Transitivity of Predication?

Here Bill Vallicella asks us to consider the following two arguments:

A1. Man is an animal; Socrates is a man; ergo, Socrates is an animal.
A2. Man is a species; Socrates is a man; ergo, Socrates is a species.

All six statements are to be taken as predications and the rule of inference that justifies the conclusions is transitivity of predication.   Bill says that the first argument is valid but that something goes wrong with the second, for which he offers a Fregean diagnosis:

...there is an equivocation on 'is' in (A2) as between the 'is' of inclusion and the 'is' of predication.  In the major premise, 'is' expresses, not predication, but inclusion: the thought is that the concept man includes within its conceptual content the subconcept species.  In the minor and in the conclusion, however, the 'is'  expresses predication: the thought is that Socrates falls under the concepts man and species.  Accordingly, (A2) is invalid because of an equivocation on 'is,' not because of an equivocation on 'man.'

I don't think this can be right.  Bill says that 'the concept man includes within its conceptual content the subconcept species'.  Another way of putting this is that the concept Man is subordinate to the concept Species.  The analogy here is with Man and Animal, say.  The defining characteristics of Man include all the defining characteristics of Animal.  There is a route from the root of the Porphyrean tree through the branch Animal leading to the branch Man.   But is Man subordinate to Species?  I think not.  If it were then some branch of the Porphyrean tree would be labelled 'Species', and I don't think this is the case.

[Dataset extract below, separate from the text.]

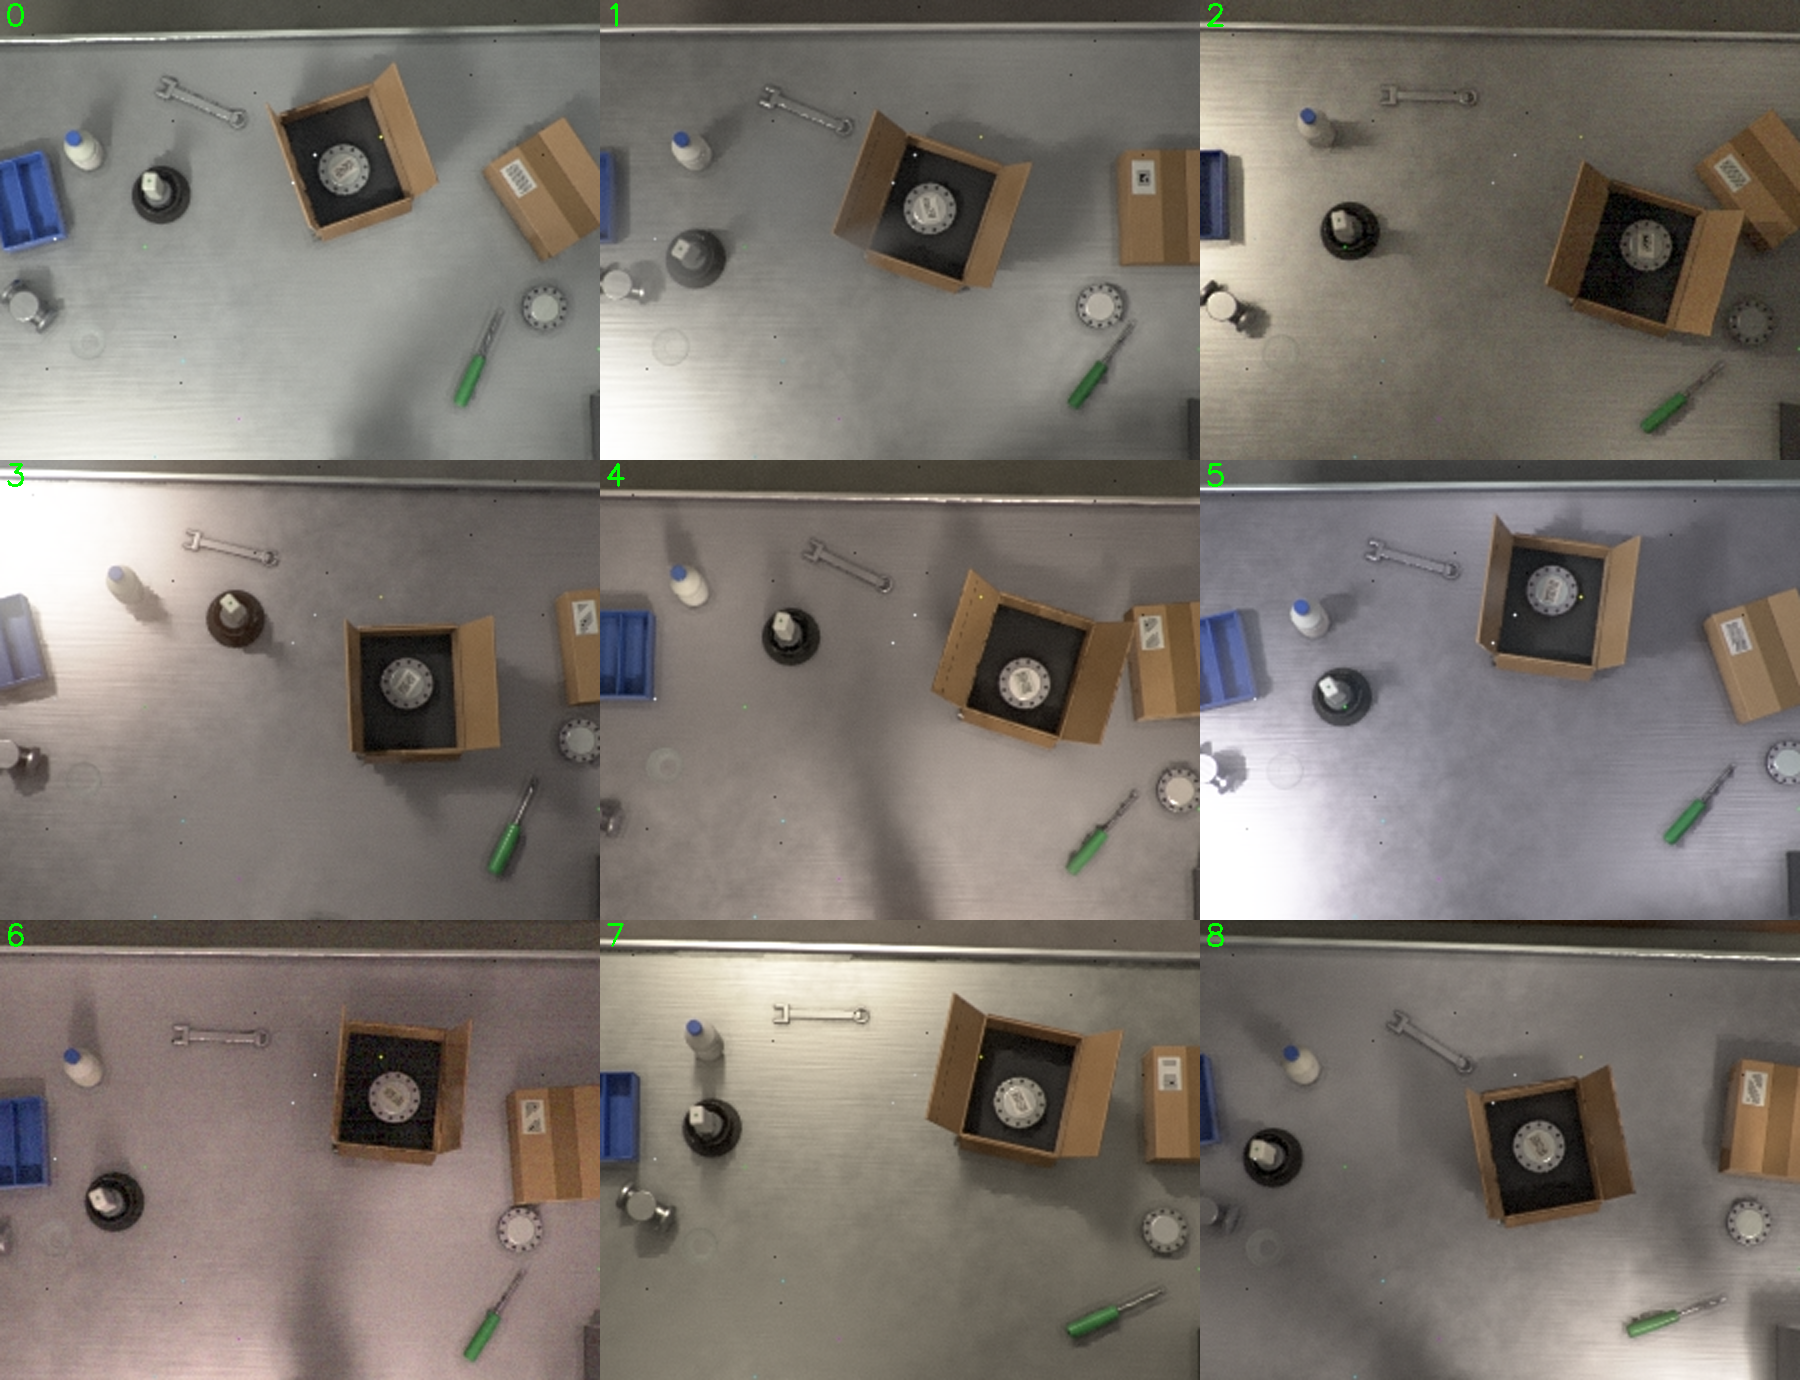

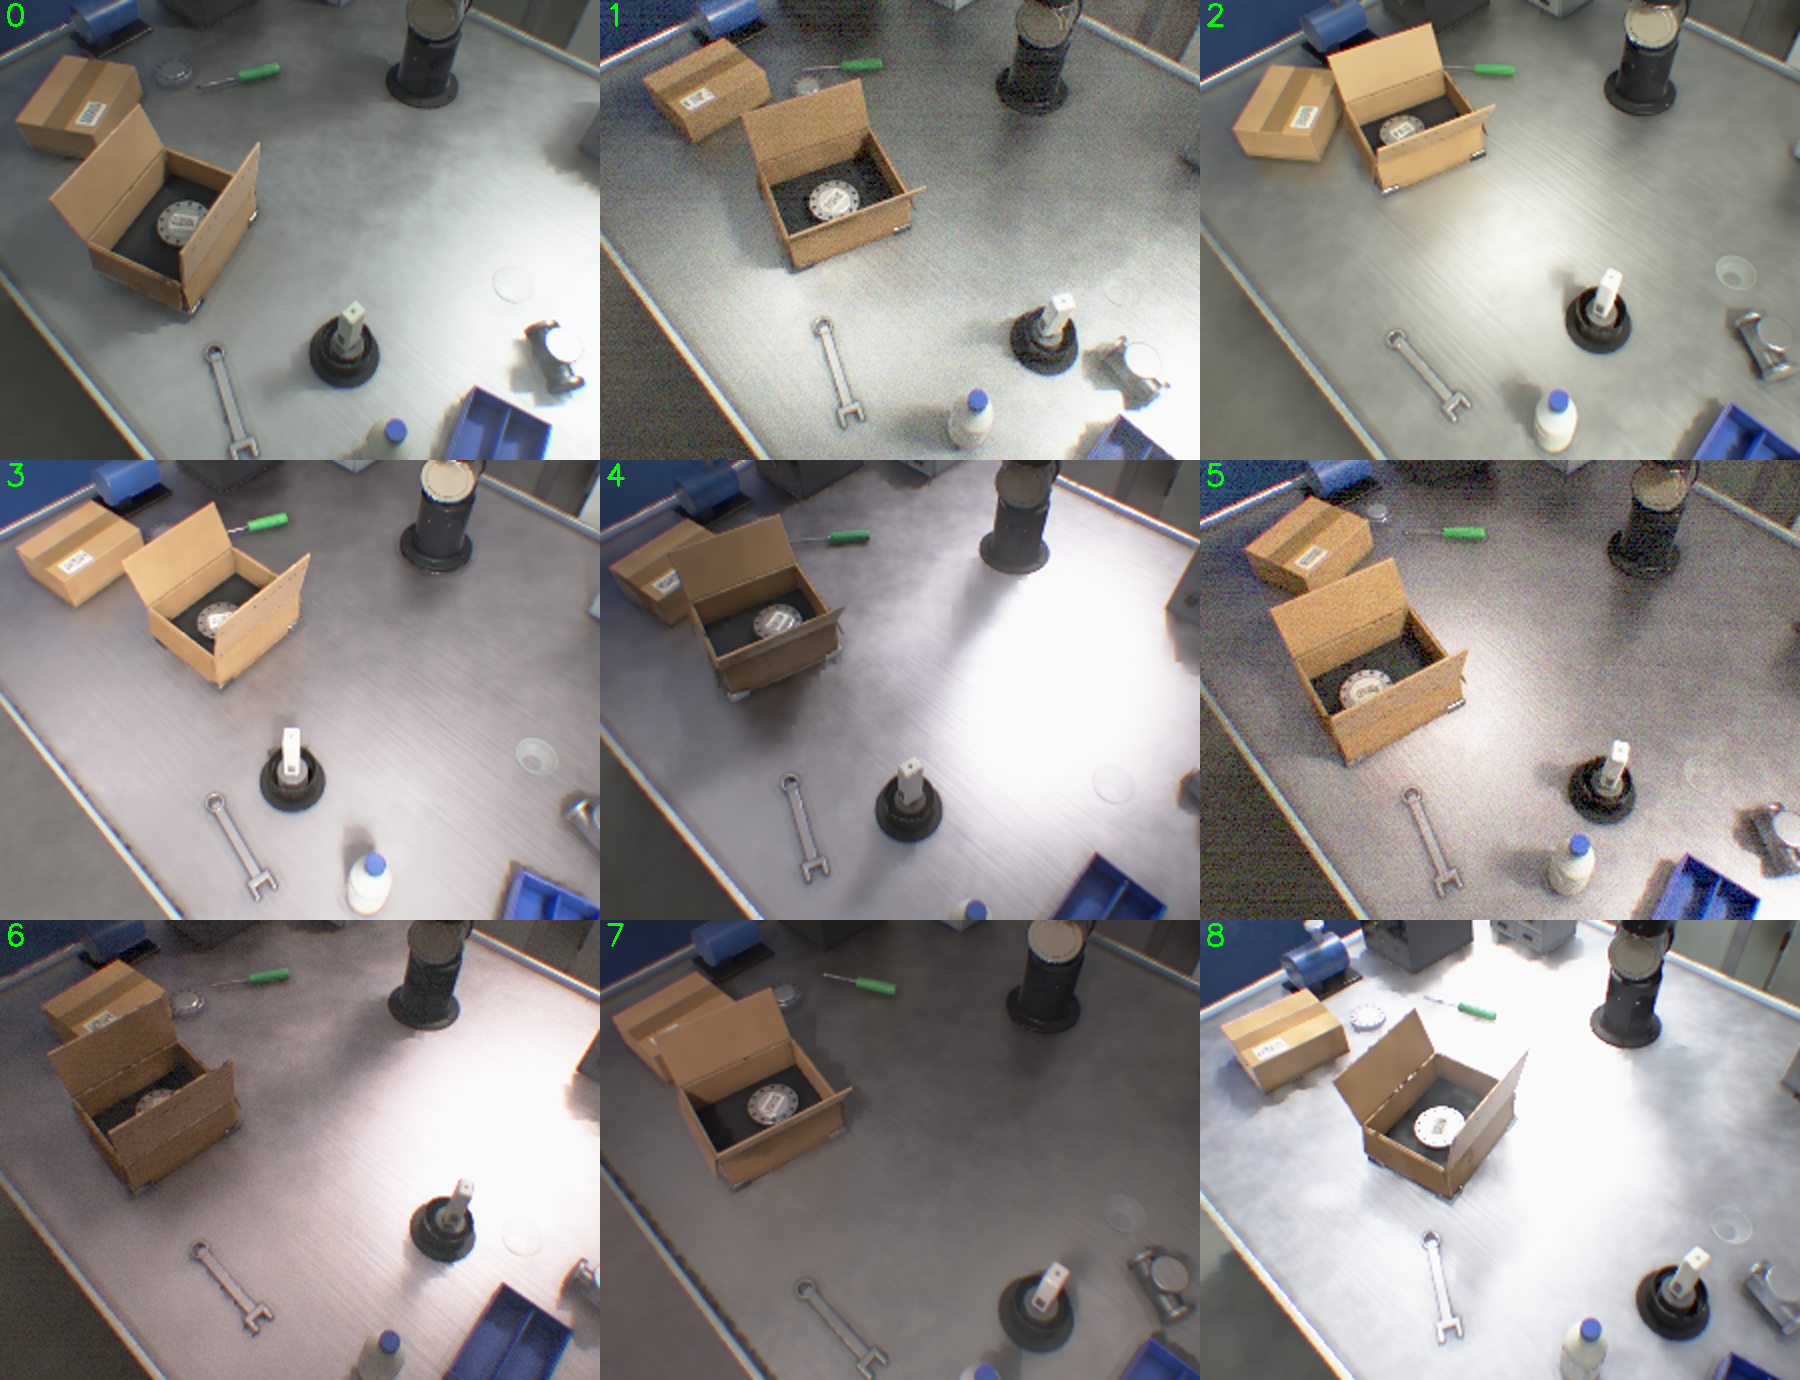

My own diagnosis is this.  In both A1 and A2 we can see 'man' as a proper name---the name of a concept.  The major premiss of A1 says that this concept is an animal.  This is clearly false---no concept is an animal.  So A1 is unsound.  The major premiss of A2 says that the concept man is a species.  For the sake of argument let's accept this.  Any concept appearing in the Porphyrean tree is a species concept.  But A2 is invalid.  If x is an instance of concept A and concept A has the property B it does not follow that x has the property B.  Bill gives the example

...the property of being instantiated is predicable of the concept philosopher, and the concept philosopher is predicable  of Socrates; but the property of being instantiated is not predicable of Socrates.

 Where does this leave the notion of  transitivity of predication?  It must be approximate to some rule of inference, surely?  My answer is that Frege would rename it transitivity of subordination: 

 if concept A is subordinate to concept B, and concept B is subordinate to concept C, then concept A is subordinate to concept C.

An example of the application of transitivity of subordination:

A man is a mammal; a mammal is an animal; ergo, a man is an animal.

But this principle is not applicable to our example arguments.  The closest we can get is to reword the major premisses as follows:

B1. A man is an animal; Socrates is a man; ergo, Socrates is an animal.
B2. A man is a species; Socrates is a man; ergo, Socrates is a species.

B1 now says that Socrates is an instance of the concept Man, the concept Man is subordinate to the concept Animal, ergo Socrates is an instance of the concept Animal.  This is valid, being an inference of the form

if x is an instance of concept A, and concept A is subordinate to concept B, then x is an instance of B

B2 is valid, having the same form as B1, but is unsound, the major premiss being false as explained above:  Man is not subordinate to Species.